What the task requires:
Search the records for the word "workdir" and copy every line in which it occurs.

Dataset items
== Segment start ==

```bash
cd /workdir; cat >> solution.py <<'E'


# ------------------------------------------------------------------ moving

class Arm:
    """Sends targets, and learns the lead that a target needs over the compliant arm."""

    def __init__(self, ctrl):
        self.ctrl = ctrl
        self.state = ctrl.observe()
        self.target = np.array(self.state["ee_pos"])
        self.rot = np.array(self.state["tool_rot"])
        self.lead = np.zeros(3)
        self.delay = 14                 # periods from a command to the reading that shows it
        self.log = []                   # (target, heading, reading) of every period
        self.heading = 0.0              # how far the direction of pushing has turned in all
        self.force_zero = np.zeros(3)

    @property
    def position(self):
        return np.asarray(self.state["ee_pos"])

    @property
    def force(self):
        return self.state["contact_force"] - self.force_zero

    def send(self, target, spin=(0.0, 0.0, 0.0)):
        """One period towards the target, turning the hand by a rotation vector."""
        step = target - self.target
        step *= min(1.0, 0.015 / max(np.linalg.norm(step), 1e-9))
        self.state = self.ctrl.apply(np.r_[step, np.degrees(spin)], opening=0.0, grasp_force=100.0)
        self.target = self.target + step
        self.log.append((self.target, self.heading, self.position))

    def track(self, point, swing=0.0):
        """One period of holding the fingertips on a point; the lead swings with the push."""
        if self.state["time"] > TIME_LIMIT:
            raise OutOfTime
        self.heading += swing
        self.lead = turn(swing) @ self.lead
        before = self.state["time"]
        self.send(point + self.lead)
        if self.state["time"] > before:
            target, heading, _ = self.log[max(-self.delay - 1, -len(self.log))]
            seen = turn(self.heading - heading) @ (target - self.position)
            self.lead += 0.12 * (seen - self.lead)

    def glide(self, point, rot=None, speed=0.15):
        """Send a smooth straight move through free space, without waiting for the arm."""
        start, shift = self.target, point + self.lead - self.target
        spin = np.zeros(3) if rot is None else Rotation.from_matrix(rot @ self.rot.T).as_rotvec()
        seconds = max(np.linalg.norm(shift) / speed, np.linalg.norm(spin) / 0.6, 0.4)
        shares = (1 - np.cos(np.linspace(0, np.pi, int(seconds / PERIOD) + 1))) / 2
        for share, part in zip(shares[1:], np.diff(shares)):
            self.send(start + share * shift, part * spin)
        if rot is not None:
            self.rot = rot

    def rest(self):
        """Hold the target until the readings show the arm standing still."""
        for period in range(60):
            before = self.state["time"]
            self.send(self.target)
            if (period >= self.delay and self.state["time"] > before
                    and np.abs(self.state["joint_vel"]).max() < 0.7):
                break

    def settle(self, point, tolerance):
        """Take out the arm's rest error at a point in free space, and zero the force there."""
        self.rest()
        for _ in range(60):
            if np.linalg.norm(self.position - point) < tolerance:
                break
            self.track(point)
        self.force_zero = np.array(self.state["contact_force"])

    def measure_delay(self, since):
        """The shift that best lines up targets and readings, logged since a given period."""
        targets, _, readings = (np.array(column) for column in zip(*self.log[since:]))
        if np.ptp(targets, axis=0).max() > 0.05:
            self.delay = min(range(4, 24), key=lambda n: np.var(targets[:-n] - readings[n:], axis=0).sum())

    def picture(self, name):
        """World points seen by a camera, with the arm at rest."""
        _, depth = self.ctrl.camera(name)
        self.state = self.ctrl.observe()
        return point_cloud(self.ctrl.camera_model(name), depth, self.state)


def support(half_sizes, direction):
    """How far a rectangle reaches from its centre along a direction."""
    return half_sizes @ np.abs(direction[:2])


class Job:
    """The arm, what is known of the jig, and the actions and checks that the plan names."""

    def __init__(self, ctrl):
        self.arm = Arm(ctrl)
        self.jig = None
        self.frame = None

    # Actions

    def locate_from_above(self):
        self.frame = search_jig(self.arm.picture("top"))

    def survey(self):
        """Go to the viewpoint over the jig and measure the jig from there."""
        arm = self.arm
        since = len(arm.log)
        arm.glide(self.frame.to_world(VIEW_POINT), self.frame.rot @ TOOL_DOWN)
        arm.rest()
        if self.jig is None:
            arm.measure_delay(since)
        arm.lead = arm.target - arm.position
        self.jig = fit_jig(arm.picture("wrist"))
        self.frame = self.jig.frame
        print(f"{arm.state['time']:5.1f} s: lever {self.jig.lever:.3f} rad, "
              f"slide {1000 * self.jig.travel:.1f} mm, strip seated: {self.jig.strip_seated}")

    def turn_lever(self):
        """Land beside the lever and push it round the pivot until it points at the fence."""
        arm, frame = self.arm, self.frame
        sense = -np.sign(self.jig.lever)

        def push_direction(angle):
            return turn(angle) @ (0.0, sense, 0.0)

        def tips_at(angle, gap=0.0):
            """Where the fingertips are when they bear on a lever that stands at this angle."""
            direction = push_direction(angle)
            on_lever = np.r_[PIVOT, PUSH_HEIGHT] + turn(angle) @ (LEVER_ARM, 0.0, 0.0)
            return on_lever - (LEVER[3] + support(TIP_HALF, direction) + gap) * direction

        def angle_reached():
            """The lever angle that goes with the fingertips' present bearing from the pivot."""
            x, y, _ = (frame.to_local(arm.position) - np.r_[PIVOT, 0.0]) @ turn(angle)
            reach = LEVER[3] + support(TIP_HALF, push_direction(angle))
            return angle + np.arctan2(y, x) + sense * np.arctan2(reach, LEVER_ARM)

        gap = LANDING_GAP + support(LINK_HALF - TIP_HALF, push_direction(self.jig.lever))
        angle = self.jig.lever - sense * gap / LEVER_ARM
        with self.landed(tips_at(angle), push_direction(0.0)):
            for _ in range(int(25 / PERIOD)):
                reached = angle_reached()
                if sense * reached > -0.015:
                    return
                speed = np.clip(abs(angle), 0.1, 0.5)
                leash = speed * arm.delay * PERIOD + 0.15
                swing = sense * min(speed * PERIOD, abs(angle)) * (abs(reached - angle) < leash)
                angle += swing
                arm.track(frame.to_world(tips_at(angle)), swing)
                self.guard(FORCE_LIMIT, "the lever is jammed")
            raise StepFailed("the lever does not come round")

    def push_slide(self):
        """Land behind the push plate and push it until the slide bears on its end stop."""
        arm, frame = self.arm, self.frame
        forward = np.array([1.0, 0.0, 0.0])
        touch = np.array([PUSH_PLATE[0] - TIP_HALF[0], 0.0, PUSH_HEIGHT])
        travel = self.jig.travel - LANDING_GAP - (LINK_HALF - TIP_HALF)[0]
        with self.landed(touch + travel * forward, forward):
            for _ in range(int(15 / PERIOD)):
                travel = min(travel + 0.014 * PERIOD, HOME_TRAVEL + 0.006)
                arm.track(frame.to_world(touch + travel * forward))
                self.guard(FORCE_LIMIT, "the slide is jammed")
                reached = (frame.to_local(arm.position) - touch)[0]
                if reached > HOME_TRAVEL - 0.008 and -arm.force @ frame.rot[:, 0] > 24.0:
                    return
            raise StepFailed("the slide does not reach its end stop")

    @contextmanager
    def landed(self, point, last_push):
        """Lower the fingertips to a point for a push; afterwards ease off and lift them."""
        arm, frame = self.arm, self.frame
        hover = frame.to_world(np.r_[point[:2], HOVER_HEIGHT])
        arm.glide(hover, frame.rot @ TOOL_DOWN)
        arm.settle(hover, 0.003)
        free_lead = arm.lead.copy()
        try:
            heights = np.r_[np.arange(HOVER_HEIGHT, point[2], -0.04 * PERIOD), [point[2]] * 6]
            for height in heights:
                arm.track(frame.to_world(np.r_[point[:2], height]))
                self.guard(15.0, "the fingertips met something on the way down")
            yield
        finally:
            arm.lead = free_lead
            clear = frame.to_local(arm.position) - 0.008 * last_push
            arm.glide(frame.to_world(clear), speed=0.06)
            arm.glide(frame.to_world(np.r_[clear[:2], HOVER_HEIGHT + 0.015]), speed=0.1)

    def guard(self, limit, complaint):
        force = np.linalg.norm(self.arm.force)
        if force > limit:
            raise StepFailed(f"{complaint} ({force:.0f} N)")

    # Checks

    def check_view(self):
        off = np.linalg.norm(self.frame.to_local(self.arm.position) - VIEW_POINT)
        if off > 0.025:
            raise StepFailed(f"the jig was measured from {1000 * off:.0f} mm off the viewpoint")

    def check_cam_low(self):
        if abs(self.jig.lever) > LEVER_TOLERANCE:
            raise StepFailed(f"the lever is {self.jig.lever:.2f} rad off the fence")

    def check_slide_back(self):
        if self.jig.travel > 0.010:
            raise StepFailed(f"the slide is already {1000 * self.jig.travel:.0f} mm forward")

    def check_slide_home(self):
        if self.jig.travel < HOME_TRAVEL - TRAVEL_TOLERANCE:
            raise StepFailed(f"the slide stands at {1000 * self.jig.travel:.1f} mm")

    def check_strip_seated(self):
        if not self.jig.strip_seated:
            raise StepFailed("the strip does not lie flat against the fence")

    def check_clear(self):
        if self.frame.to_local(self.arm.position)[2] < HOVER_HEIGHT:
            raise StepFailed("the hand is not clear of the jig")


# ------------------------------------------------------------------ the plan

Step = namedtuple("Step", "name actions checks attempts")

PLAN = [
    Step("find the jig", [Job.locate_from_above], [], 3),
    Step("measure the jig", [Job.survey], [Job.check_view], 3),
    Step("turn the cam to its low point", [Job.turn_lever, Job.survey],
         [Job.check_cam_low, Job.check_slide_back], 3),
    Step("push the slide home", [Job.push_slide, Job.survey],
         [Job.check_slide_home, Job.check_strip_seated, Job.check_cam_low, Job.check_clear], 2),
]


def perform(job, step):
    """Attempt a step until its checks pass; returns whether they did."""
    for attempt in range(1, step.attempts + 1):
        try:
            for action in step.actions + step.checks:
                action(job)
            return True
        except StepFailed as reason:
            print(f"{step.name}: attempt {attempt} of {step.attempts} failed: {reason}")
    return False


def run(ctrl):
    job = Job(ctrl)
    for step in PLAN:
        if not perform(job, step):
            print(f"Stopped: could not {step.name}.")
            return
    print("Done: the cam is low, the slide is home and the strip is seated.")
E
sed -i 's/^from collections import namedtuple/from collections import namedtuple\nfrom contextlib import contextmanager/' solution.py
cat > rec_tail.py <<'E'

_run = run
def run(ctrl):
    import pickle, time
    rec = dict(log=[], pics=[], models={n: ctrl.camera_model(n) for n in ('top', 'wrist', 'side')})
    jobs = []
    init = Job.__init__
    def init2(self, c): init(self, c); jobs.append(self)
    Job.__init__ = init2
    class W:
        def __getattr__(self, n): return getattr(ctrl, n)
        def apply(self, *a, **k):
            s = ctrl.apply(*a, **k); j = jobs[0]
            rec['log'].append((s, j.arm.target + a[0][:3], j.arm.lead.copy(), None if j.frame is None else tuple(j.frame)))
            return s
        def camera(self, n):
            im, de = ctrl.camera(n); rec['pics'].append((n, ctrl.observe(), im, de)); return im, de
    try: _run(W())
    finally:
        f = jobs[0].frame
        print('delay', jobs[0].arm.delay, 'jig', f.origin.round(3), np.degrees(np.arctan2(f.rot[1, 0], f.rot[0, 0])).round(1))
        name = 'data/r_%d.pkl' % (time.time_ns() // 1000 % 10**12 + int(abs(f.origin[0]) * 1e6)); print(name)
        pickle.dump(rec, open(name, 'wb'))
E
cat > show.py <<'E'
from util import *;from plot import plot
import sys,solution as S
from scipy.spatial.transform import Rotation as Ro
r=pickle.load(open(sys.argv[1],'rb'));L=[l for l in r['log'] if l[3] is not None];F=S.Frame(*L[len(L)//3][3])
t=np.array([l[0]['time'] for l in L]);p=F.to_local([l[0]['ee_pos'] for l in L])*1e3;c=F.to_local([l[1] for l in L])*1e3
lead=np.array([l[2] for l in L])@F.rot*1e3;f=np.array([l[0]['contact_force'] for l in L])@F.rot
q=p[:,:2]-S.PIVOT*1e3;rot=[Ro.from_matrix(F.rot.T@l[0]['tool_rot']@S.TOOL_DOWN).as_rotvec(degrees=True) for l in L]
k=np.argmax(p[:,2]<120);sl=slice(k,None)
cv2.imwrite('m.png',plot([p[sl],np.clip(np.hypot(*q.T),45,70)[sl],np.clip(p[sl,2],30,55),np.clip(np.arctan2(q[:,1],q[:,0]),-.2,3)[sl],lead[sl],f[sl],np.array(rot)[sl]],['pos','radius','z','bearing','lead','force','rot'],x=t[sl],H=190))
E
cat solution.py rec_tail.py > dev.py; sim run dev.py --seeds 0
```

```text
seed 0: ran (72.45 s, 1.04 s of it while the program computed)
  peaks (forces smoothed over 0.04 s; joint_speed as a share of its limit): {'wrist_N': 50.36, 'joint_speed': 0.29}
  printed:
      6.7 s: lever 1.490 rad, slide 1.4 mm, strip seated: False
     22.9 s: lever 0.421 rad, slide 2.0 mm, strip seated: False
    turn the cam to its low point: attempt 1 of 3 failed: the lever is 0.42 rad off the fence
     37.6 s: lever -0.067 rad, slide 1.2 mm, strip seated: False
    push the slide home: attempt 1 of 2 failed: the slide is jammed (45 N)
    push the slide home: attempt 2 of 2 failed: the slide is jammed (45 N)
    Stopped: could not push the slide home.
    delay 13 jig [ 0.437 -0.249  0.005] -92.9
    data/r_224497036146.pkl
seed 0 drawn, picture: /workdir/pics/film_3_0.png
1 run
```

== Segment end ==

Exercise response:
cd /workdir; cat >> solution.py <<'E'
seed 0 drawn, picture: /workdir/pics/film_3_0.png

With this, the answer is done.